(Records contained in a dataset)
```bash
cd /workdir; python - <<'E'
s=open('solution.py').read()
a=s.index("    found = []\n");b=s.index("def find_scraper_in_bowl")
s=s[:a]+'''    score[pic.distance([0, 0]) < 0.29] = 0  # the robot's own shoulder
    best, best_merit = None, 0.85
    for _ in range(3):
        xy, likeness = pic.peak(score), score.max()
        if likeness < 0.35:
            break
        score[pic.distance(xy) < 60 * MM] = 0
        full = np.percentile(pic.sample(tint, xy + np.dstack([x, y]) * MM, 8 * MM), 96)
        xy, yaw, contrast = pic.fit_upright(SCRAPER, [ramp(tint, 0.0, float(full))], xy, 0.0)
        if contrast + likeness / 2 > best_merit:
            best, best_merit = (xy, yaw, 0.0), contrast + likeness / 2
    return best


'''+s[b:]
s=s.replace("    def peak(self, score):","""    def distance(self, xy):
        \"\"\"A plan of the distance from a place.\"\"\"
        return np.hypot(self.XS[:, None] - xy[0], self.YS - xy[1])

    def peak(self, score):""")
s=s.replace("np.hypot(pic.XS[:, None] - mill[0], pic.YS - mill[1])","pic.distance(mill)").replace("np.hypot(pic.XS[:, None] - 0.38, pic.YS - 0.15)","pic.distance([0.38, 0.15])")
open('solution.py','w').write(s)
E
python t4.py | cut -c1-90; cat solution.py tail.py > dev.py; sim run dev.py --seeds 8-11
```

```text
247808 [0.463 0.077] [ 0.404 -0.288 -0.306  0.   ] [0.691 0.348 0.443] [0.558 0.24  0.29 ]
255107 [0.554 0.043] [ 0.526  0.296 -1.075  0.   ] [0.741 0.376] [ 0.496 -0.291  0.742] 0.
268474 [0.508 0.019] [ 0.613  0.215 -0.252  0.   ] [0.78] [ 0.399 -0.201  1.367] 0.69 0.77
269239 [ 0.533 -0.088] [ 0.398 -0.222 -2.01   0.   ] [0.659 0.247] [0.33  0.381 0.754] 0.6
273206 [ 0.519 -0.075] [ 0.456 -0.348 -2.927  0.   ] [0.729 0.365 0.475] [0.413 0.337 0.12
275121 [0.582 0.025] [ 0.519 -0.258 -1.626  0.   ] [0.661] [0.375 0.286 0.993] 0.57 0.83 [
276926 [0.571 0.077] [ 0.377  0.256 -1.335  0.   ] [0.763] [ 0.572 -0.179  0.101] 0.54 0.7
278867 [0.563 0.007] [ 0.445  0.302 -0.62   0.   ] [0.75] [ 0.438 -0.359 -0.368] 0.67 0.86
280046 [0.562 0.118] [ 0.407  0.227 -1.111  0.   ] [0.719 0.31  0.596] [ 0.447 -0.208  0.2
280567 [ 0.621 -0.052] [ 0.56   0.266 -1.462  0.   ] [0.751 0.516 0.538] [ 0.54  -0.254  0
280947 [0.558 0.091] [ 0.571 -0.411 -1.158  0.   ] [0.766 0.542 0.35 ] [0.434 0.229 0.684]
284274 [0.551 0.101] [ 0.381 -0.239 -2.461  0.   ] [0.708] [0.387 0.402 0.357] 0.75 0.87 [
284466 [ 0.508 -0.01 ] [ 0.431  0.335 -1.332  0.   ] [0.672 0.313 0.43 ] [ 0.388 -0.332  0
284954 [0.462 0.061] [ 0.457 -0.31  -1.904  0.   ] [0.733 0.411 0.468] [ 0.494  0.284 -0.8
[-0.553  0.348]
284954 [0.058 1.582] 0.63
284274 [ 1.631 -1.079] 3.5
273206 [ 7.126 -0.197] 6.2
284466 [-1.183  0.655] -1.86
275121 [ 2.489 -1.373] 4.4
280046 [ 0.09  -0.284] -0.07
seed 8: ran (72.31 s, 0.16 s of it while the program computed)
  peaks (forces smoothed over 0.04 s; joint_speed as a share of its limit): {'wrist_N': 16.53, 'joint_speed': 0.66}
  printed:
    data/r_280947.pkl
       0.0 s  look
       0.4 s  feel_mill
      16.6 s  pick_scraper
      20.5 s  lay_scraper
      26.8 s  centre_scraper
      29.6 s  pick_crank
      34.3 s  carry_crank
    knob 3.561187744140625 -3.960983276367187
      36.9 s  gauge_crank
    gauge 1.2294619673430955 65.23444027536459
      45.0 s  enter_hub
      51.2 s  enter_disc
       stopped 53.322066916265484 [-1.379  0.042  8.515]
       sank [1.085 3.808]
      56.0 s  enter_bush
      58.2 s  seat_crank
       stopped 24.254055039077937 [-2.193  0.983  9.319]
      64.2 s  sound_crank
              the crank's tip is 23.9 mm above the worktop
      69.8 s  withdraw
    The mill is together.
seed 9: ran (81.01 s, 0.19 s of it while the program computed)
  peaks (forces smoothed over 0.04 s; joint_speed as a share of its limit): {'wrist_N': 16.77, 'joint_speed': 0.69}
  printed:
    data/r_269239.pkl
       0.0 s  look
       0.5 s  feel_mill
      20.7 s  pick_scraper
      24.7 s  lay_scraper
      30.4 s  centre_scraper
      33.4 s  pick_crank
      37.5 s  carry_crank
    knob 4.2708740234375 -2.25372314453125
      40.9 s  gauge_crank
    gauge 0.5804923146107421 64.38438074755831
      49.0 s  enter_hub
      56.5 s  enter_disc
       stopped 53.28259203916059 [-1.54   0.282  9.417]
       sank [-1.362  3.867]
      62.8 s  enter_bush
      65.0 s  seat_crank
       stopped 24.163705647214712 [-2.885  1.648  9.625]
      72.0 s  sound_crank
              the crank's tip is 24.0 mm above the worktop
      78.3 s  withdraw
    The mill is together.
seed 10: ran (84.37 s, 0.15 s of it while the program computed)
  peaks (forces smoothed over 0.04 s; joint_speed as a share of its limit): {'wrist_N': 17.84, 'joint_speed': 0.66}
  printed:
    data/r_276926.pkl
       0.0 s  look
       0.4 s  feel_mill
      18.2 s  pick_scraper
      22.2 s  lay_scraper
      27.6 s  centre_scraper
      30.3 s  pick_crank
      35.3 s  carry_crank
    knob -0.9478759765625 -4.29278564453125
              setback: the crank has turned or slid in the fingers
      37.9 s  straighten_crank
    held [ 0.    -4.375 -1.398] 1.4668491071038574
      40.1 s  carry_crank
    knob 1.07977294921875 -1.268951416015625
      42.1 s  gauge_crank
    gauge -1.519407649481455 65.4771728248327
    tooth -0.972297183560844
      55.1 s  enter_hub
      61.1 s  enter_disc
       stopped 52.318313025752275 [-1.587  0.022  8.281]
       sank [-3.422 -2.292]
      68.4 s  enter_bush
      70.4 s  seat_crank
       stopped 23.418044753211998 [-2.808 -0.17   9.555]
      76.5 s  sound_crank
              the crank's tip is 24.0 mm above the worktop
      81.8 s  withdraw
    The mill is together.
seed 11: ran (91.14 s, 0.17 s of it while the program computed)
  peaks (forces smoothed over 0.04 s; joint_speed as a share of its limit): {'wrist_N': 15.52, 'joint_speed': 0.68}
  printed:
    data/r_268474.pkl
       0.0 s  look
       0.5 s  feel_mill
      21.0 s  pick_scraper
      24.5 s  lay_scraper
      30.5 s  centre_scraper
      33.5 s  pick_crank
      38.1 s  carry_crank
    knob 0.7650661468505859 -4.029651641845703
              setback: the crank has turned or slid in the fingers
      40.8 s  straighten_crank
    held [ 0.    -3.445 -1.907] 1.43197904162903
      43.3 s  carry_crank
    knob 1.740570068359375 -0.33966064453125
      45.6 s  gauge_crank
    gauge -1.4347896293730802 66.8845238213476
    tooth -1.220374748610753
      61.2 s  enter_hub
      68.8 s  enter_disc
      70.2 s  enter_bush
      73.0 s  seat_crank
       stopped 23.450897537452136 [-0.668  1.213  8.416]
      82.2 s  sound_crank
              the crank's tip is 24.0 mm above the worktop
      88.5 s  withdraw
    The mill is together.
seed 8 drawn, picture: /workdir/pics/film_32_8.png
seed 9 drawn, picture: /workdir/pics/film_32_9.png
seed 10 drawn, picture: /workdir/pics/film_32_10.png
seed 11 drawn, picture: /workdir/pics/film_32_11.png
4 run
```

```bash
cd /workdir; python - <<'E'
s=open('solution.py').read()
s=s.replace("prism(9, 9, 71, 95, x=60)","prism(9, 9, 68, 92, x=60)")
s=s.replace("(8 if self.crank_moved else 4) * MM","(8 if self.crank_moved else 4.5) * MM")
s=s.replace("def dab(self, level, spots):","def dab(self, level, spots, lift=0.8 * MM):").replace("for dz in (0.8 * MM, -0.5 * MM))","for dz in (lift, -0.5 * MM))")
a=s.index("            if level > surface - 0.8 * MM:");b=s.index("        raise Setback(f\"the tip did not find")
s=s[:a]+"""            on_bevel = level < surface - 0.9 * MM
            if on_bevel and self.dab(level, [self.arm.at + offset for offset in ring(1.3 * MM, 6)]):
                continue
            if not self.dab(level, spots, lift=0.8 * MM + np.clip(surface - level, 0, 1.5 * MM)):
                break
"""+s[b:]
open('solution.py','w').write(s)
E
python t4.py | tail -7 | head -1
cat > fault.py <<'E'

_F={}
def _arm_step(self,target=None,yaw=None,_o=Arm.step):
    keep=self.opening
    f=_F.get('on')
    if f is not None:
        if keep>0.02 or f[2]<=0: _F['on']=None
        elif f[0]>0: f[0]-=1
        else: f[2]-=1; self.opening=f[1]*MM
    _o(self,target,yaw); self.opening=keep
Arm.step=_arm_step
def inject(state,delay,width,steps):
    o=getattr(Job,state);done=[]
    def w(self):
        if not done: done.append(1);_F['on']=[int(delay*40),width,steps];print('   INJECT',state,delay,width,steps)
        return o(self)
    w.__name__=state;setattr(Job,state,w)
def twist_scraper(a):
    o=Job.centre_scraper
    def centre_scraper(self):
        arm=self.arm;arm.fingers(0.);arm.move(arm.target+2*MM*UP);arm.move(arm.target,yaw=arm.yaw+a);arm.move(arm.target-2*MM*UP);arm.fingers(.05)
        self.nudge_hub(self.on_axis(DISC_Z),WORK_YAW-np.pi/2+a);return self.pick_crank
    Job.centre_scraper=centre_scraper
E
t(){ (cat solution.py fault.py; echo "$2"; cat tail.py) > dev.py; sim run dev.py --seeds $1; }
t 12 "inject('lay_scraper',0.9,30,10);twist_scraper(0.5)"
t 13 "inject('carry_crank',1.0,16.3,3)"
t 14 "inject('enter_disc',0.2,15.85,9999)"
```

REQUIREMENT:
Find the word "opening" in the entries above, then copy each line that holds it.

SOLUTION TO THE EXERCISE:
    keep=self.opening
        else: f[2]-=1; self.opening=f[1]*MM
    _o(self,target,yaw); self.opening=keep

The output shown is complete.